«Его стихи на смерть воображаемой «Тирзы» были написаны как раз в то время, когда он испытывал и выражал горькие чувства от той боли, которая пронзала его сердце из-за истинного объекта страсти; если вникнуть в поразительные обстоятельства, при которых появились на свет трогательнейшие излияния его воображения, то вовсе не покажется удивительным, что из всех порывов его поэтической страсти именно эти оказались самыми проникновенными и самыми чистыми. В них и впрямь выразилась вся суть, весь как бы абстрактный дух многих невзгод: из многочисленных источников печали слились воедино грустные мысли, которые, очистившись и согревшись в его поэтическом воображении, образовали собой единый и глубокий водоем скорби. Воскресив в своей памяти счастливые часы, проведенные в кругу давно утерянных друзей, он вновь испытал прилив жаркой нежности молодых лет.
Его школьные проделки с закадычными друзьями Уингфилдом и Тэттерсолом, летние каникулы с Лонгом[705]
, романтика музыкальных вечеров, о которой он столько мечтал со своим названым братом Эддлстоуном, — все эти воспоминания о давно ушедших друзьях юности смешались теперь в его воображении с образом той, кто, хоть и была жива, являлась для него столь же утерянной, как и они, и порождала в его душе чувство горечи и печали, которое выразилось в этих стихотворениях.
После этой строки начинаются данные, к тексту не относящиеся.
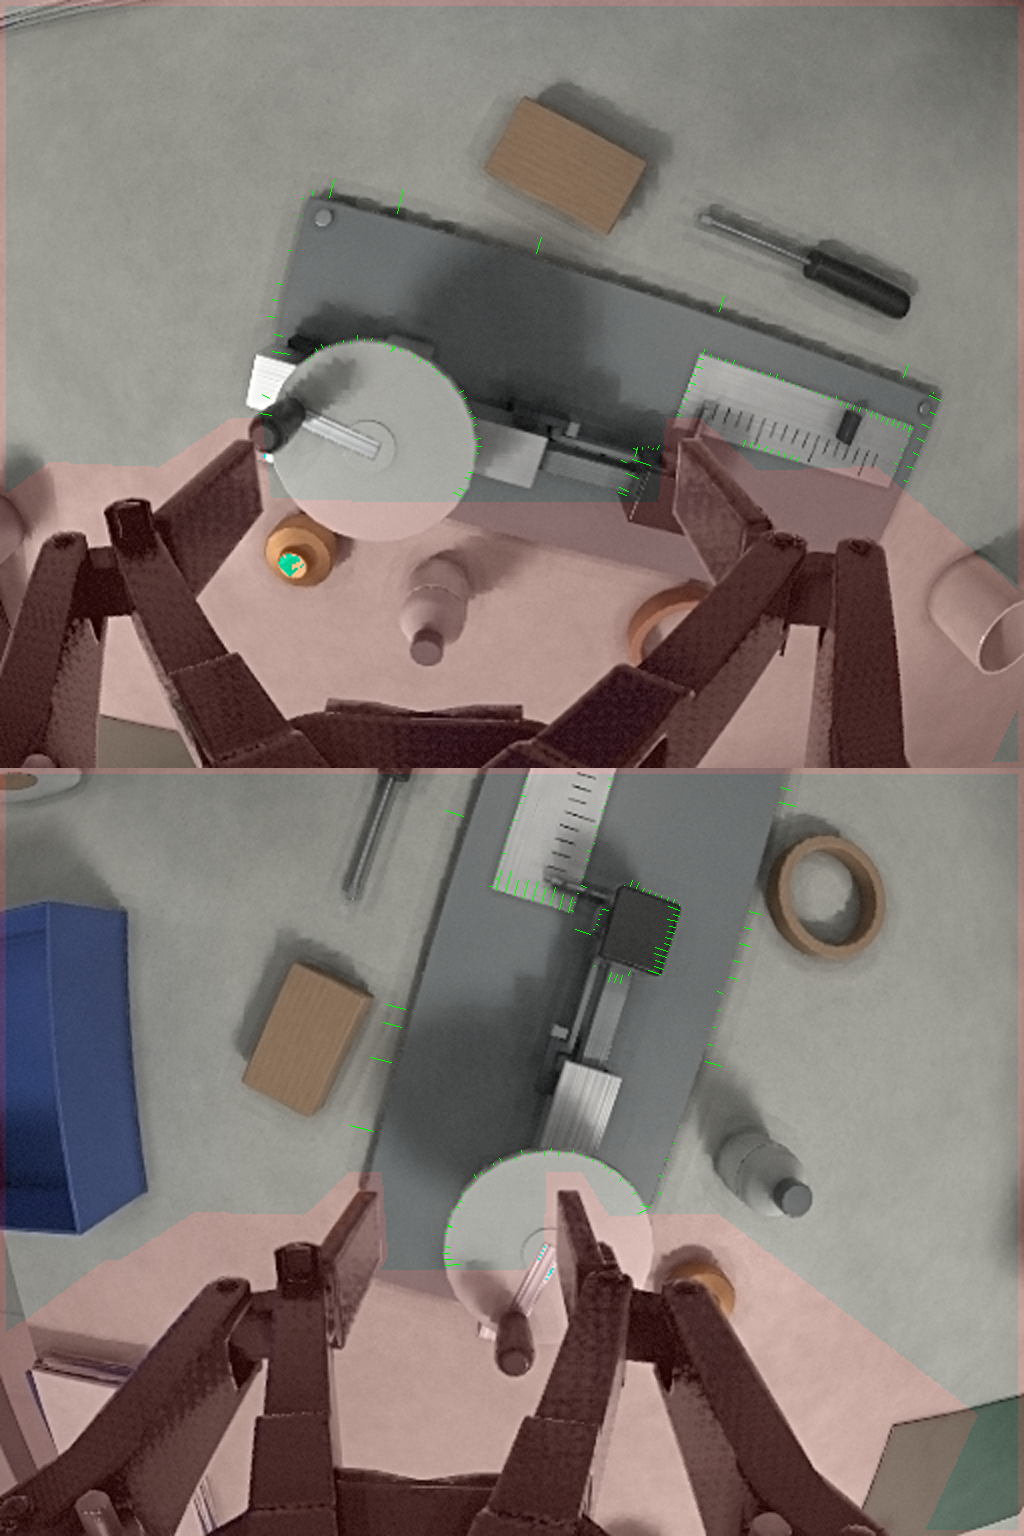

Никакая дружба, какой бы близкой она ни была, не могла бы вызвать к жизни столь проникновенной грусти, равно как никакая любовь, какой бы чистой она ни была, не могла бы сохранить страсть столь целомудренной. В его памяти и воображении соединились, таким образом, два чувства, которые породили идеал любви, совмещающий в себе лучшие черты, обоих и вдохновили его на сочинение этих печальнейших и нежнейших образцов любовной лирики, в которых глубина и искренность истинного чувства подернута поистине неземным светом» (с. 302, 303).Этот отрывок являет собой удивительный пример смешения выразительных средств: чувствуется боль; выражается боль; сердце полнится болью из-за объекта любви; излияния, источаемые воображением, становятся трогательными и чистыми поэтическими строками; эти строки, в свою очередь, превращаются в суть, в абстрактный дух, затем видоизменяются в слияние потоков из многочисленных источников и, наконец, очистившись и согревшись, образуют собой водоем. Излияния, поэтические строки, абстрактный дух, слияние потоков — все это разные и несоизмеримые вещи, и, хотя реки могут заполнить собой водоем, они не могут образовать его. И наконец, глубина и искренность у мистера Мура подернута светом. Что и говорить, все это звучит весьма красиво и на редкость сентиментально.
Читаем дальше и встречаем еще более несообразный пассаж:
«При всех размышлениях и догадках относительно того, каким мог бы стать при более благоприятных обстоятельствах его характер, следует всякий раз иметь в виду, что уже сами его недостатки были признаком его величия и что его могучий дар сформировался в борьбе между хорошими и дурными сторонами его натуры. Хотя более благоприятное и безмятежное течение жизни, безусловно, смягчило бы и дисциплинировало его ум, оно могло бы и ослабить, подорвать его мощь, а то самое воздействие, какое сделало бы его жизнь безмятежной и счастливой, могло бы стать роковым для его славы. В одном его небольшом стихотворении, которое, очевидно, написано в Афинах (я обнаружил его в рукописи «Чайльд Гарольда», оно датировано: Афины, 1811 год), есть две строчки, которые, хоть и выпадают из контекста всего стихотворения, могут, взятые в отдельности, восприниматься как своего рода пророческое предчувствие того, что бессмертная его слава подымется из обломков рухнувших надежд.